Within a certain range, the MAT and MATD of the cell can be greatly reduced by increasing the flow rate and specific heat capacity of the coolant. Increasing the thermal conductivity of the coolant can reduce the MAT and MIT of the cell, but has little effect on the MATD. The viscosity of the coolant basically does not affect the temperature of the cell;
3.
The pressure drop of the coolant varies with the flow rate and viscosity of the coolant proportionally. Lower flow rate and smaller viscosity can reduce the energy consumption of the system. The specific heat capacity and thermal conductivity of the coolant basically do not affect the pressure drop;
4.
Compared with other BTMS technologies, the structure design of the BTMS with immersion cooling is simple and compact. Its pressure drop is lower, and it can achieve a better cooling effect with smaller power consumption. The temperature uniformity can also be improved through the adjustments of design and working parameters.
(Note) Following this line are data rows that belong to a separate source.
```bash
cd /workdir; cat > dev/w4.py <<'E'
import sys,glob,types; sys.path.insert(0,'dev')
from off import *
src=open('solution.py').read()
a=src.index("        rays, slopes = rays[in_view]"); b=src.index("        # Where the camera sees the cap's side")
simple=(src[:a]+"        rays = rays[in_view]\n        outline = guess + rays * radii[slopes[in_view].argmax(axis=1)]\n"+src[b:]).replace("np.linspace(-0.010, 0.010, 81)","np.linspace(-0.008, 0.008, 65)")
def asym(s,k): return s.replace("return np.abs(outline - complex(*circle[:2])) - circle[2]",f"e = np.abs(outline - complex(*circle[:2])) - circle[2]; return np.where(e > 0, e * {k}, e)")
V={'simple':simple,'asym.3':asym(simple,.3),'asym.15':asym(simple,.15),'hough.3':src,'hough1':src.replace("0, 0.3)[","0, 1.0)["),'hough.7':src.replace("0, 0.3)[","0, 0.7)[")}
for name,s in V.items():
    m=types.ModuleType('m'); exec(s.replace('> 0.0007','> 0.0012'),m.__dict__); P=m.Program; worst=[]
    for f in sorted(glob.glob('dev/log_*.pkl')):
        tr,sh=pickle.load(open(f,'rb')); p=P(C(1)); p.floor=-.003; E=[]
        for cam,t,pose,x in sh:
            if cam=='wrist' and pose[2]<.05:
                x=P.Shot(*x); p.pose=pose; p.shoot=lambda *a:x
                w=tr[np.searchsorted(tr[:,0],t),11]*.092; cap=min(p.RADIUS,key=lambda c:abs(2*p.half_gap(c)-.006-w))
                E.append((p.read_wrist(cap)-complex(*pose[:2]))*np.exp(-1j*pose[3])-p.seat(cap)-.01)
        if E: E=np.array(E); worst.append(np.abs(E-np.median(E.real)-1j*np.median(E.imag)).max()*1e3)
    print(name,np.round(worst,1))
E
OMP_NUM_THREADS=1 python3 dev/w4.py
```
So, the BTMS with immersion cooling has good application prospects in electric vehicles.

Author Contributions

Conceptualization, Y.W. and Y.Z.; methodology, Y.Z.; software, Y.Z. and Z.W.; validation, Y.W. and Y.Z.; formal analysis, Y.Z.; investigation, Y.Z.; resources, Z.X.; data curation, Z.W.; writing—original draft preparation, Y.Z.; writing—review and editing, Z.X. and Y.W.; visualization, Z.W.; supervision, Y.W.; project administration, Z.X.; funding acquisition, Z.X. and Y.W. All authors have read and agreed to the published version of the manuscript.

Funding

This work is supported by Shandong Provincial Natural Science Foundation, China (ZR2020ME138); Guangdong Provincial Natural Science Foundation, China (2022A1515010240); National Key R&D Program of China (SQ2020YFF0416411); Key R&D Program of Shandong Province (2019JZZY010914); Foundation of State Key Laboratory of Automotive Simulation and Control (20181102).

Data Availability Statement

The data that support the findings of this study are available from the corresponding author upon reasonable request.

Conflicts of Interest

There are no relevant financial or non-financial competing interests to report.